Un texto que me gusta trabajar con los alumnos de bachillerato lleva por título “El cesto de la abstención”.
Tal como les digo, el selectivo de lengua, por encima de todo, constituye una prueba de madurez. Mide vuestra capacidad crítica, de discernimiento y de coherencia en lo que desde esa óptica exponéis. Cómo os enfrentáis a un artículo de opinión, a las ideas que el autor presenta; valorando también su claridad expositiva, la cohesión textual, los argumentos que utiliza y las figuras retóricas de que pudiera servirse…

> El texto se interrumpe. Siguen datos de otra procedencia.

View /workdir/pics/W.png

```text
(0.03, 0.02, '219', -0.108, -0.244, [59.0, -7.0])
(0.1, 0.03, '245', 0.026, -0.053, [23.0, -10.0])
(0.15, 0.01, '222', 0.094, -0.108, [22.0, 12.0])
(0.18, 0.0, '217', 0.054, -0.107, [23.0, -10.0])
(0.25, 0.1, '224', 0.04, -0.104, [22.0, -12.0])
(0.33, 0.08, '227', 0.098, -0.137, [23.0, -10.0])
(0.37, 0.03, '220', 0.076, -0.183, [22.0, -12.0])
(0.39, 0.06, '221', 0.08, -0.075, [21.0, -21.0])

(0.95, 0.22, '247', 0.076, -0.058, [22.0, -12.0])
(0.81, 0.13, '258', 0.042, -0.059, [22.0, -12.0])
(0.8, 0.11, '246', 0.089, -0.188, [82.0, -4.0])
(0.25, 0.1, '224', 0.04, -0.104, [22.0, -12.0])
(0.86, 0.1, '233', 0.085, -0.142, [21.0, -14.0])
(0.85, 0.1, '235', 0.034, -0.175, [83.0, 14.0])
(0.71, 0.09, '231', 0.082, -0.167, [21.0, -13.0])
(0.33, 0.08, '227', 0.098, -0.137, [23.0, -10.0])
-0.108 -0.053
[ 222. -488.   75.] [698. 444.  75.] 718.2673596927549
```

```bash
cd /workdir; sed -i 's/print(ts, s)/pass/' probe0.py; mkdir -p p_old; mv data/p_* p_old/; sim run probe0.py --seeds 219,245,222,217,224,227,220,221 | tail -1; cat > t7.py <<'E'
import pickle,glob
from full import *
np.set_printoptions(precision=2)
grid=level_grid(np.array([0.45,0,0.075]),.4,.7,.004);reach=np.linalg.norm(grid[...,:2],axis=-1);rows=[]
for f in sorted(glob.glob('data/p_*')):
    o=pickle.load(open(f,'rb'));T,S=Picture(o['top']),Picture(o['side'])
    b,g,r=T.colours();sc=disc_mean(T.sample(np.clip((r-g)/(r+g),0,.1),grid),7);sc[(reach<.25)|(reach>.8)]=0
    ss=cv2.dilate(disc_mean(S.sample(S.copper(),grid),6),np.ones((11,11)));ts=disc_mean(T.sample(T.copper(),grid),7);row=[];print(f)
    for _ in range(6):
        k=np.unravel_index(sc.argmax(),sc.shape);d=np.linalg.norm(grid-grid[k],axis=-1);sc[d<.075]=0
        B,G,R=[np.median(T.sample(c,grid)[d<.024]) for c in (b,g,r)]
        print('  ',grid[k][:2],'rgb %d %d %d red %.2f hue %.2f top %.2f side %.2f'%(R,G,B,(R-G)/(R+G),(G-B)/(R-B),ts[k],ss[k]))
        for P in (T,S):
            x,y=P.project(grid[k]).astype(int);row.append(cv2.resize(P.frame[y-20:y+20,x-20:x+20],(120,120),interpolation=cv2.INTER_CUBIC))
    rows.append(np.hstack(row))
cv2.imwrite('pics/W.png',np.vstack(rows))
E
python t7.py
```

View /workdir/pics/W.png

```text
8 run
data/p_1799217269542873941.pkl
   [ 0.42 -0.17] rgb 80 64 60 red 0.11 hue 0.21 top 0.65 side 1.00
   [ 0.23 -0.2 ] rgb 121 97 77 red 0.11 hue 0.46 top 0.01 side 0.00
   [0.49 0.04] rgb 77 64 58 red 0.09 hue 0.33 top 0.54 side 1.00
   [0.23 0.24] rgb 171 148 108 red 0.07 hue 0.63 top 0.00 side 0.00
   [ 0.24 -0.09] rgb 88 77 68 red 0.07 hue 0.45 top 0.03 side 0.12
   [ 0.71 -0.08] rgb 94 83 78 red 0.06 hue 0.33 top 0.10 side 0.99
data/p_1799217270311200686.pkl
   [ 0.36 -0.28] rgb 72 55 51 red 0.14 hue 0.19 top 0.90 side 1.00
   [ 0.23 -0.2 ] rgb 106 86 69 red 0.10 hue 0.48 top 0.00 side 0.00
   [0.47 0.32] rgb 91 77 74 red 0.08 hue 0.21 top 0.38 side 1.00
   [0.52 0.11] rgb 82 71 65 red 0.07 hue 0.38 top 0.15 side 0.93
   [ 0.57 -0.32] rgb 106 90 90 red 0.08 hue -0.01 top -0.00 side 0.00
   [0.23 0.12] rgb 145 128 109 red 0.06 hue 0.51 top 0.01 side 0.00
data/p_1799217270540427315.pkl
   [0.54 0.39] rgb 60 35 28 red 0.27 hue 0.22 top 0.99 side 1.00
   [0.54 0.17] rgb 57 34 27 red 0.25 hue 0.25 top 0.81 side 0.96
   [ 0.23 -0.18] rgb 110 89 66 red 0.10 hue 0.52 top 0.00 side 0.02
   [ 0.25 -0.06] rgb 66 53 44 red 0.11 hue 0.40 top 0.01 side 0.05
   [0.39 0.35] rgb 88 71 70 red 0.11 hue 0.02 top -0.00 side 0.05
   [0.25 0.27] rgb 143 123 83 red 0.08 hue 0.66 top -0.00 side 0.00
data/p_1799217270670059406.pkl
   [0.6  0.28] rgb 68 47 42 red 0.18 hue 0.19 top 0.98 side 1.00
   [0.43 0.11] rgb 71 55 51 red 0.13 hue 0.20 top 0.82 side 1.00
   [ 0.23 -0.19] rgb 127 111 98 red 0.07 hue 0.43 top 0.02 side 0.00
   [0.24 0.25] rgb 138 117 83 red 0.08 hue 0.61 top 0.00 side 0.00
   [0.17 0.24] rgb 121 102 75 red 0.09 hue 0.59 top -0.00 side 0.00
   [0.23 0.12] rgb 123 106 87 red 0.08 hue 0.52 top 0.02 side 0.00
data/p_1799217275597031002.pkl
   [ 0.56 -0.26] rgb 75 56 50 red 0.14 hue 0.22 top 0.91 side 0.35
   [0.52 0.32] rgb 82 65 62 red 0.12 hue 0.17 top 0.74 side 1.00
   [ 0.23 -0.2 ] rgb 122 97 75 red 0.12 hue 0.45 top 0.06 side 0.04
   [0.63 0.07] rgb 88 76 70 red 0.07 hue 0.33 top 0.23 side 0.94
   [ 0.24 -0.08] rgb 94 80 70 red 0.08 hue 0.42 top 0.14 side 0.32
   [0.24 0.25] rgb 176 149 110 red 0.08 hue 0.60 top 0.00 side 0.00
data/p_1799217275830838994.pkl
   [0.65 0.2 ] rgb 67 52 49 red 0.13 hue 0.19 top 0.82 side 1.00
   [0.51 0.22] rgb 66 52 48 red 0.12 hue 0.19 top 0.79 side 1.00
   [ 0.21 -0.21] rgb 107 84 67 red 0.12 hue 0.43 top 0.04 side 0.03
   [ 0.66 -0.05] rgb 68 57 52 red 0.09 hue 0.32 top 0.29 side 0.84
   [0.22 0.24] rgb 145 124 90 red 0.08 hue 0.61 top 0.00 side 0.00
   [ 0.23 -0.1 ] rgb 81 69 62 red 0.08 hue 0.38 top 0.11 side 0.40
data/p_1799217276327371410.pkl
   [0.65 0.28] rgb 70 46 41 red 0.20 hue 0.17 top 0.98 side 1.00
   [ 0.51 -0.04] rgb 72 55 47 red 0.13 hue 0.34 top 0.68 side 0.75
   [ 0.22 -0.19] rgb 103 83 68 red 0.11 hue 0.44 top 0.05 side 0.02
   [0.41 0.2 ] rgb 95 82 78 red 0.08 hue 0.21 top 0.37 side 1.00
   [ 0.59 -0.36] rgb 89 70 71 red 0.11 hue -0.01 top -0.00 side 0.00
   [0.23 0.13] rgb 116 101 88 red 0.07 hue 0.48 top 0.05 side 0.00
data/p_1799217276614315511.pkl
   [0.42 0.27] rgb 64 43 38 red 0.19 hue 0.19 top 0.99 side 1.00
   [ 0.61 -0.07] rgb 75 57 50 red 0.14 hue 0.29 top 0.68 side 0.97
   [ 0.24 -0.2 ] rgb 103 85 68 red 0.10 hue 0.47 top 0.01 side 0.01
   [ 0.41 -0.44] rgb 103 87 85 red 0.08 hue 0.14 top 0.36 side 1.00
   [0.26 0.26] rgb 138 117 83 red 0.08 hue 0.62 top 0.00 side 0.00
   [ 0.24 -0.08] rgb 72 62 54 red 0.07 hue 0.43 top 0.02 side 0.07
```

La abstención es una posibilidad sugerente: rechazar la política que se hace, rechazar el sistema tal como es, ser muy exigente, repudiar la propaganda y el gregarismo, censurar la componenda y la charlatanería, afirmar la individualidad, no tragar; exhibir la diferencia y la decepción, mostrar una pasividad que se pretende reactiva, vestirse con una mueca de superior desdén, demostrar que se es utópico, que se ama lo absoluto, que no se casa uno con nadie. Con nadie de esos. Mmmm, apetece. Pero la abstención, en la práctica, no es eso. No hay un partido de la abstención. Hay un cesto, una ensaladilla. Incluso una caja de Pandora que puede hacer pum. ¿Quiénes se abstienen?. Algunos analistas, desde dentro o desde fuera de la política, se apropian de ese treinta, cuarenta o cincuenta por ciento de abstencionistas. No están atentos a los vectores de lo cotidiano. Hay gente, mucha gente, que no va a votar porque le duele un pie, porque está enferma, porque viaja, porque trabaja, porque tiene unos asuntos, porque se va de fin de semana, porque tiene un cumpleaños, una boda o un entierro, porque llueve, porque hace frío, porque hace calor, porque está muy vieja, porque está muy joven y muy verde, porque le toca cuidar de alguien, porque tiene resaca, porque tiene un plan, porque no le apetece, sin más. Soñar con que toda la abstención es una abstención ilustrada, cabal, deliberada, interpeladora, recusadora, utopista, es eso, soñar. También en la abstención hay paletadas de aristocratismo. No mezclarse, repudiar el sistema participativo. Fascismo que se queda en casa para no contaminarse, para no descender a lo común. Esnobismo, diferencia impostada. No se aviene a la posibilidad del voto en blanco, demasiado pringue. En la abstención hay minorías intelectuales, heridas por la realidad de las cosas, con buena o mala intención y algo de soberbia, y hay ignorancia, pasotismo de quinta, ausencia total de interés por lo de todos. Sabemos lo que son los partidos, sus mañas y sus triquiñuelas, su clientelismo y su bovinismo. Pero sepamos también lo que es la variopinta abstención, tan hecha de retales, dolencias e indolencias.Y recordemos que la ausencia o la falsificación total del voto tiene un nombre: dictadura. Votar es difícil, pero, cuando es posible, es, cómo decirlo, ¿lo mejor que hay?.